My thought is this. You started as a group of friends, hanging out and watching GoT. Just find another existing friend to join your group. Pitch it as a social exercise that happens to be a game night, rather than a game night that happens to have social components - people tend to be more open to that. And look back over the people you've written off. If you wrote them off for specific reasons (e.g. "I hate her nasal laugh,") that's one thing, but if you just assumed they'd say no, have a second thought.
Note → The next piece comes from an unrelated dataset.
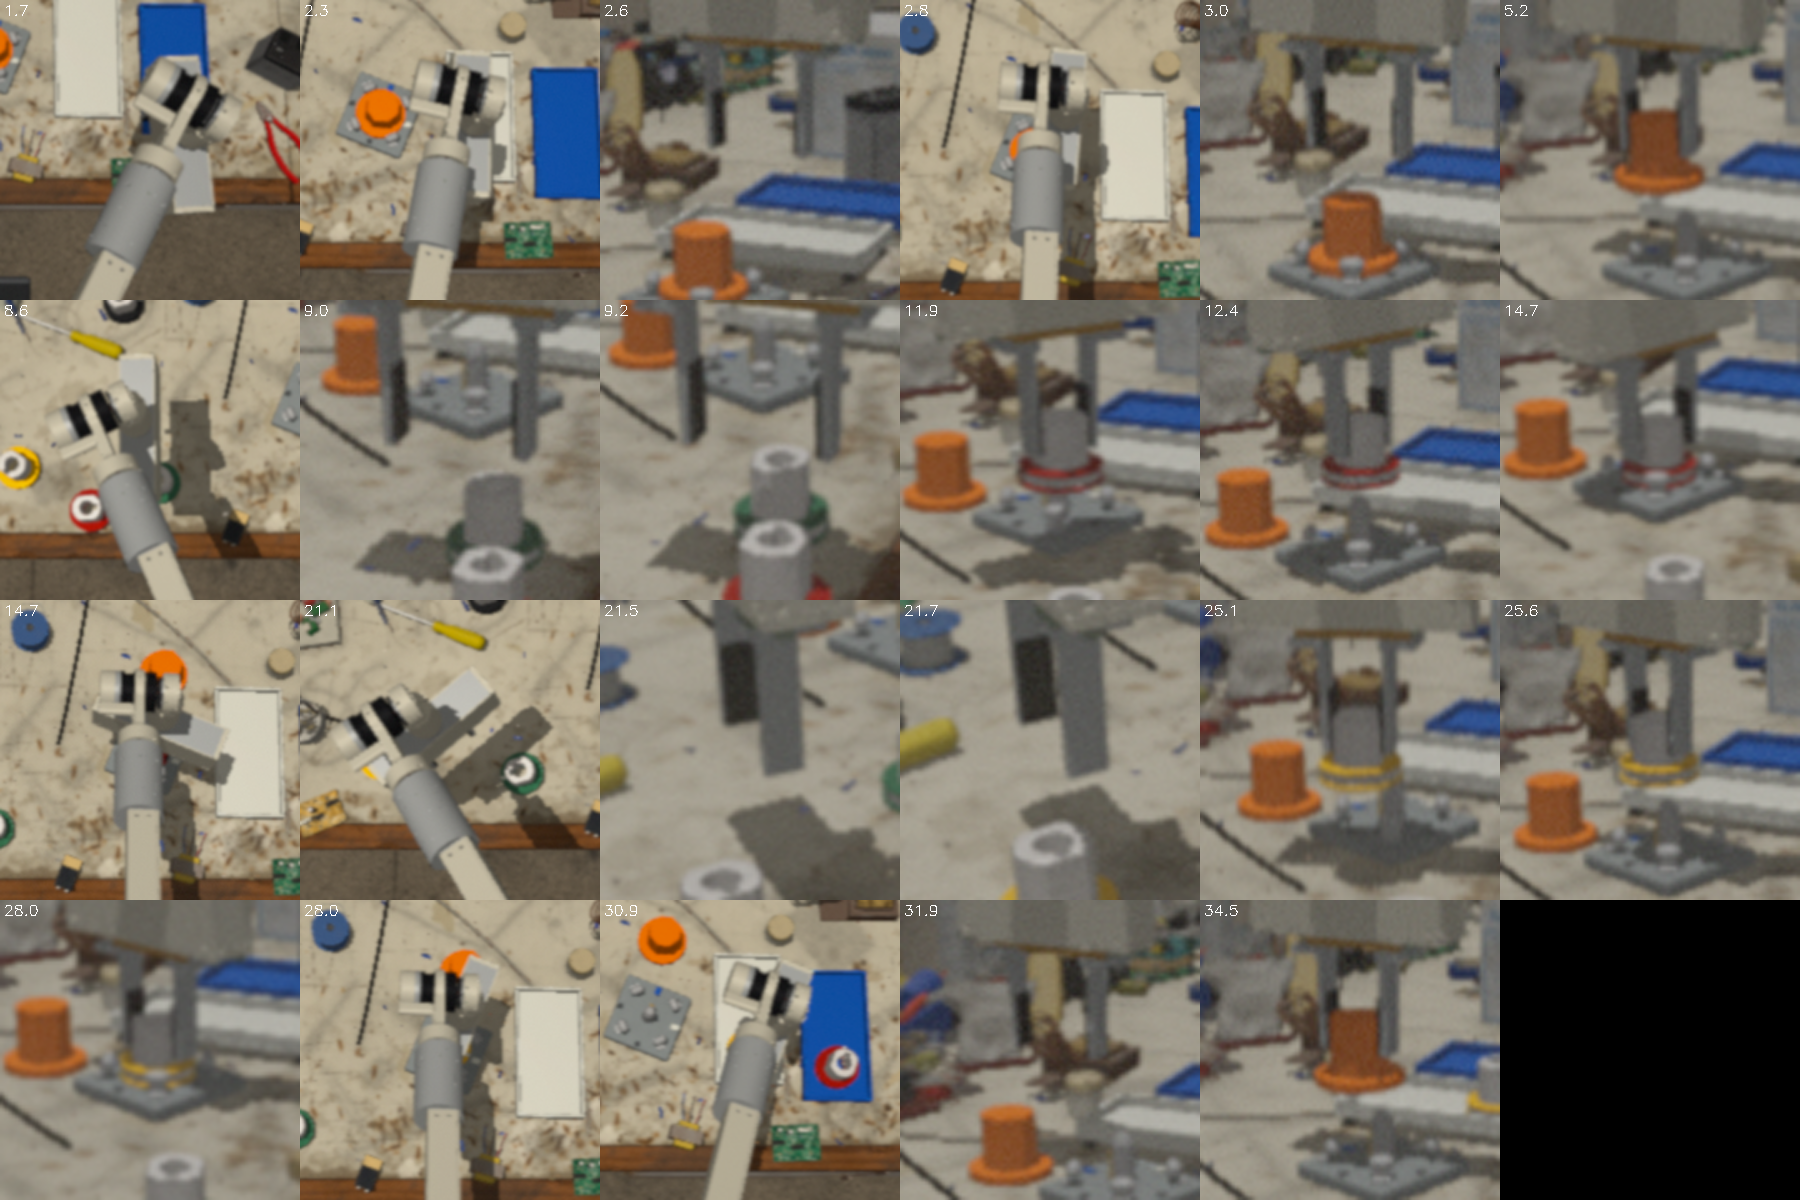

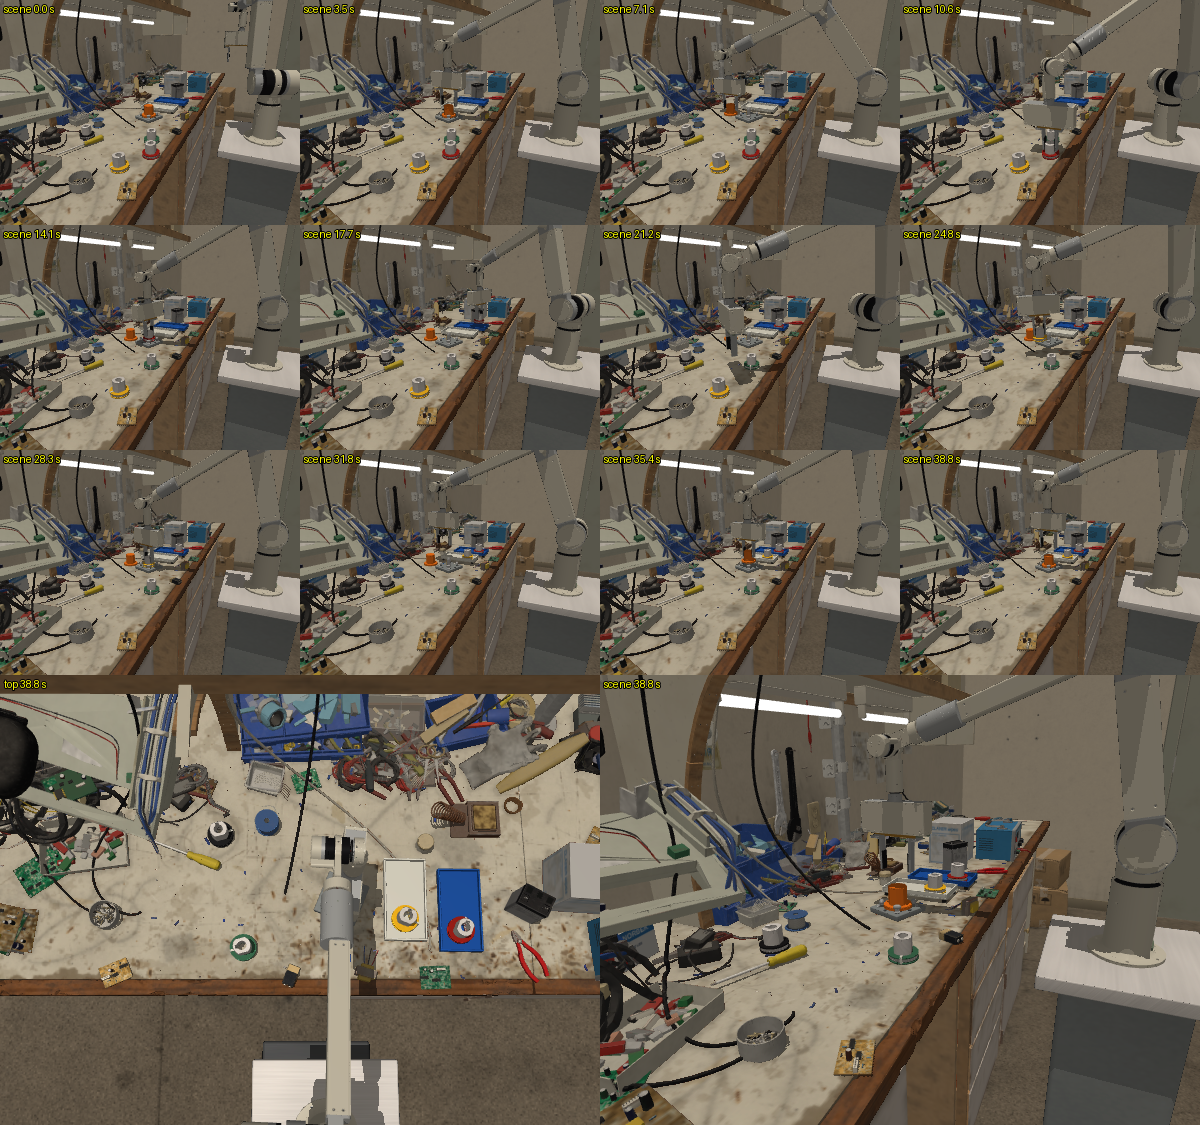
But yeah. I think choosing from an existing pool of friends is substantially less creepy, and more likely to be successful, than trying to recruit strangers.

Pugwampy
2016-07-26, 10:07 AM
Problem with girls playing DND . They have a more down to earth grounded "real life" then average dnd male nerds . Although I like having girl players at the table i have yet to find one who is dead loyal to the game . This is a boys club because boys seem to understand the "BS" tossed at them by king of BS aka the mighty DM .

As i see it if your girl player wants more girls , she should invite one of her gal pals . This is not your problem dude .

Phoenixguard09
2016-07-26, 12:07 PM
Problem with girls playing DND . They have a more down to earth grounded "real life" then average dnd male nerds . Although I like having girl players at the table i have yet to find one who is dead loyal to the game . This is a boys club because boys seem to understand the "BS" tossed at them by king of BS aka the mighty DM .

As i see it if your girl player wants more girls , she should invite one of her gal pals . This is not your problem dude .

What the actual ****?

I cannot believe that I am reading this. Your entire post is just about antithetical to all I try to do when running my games.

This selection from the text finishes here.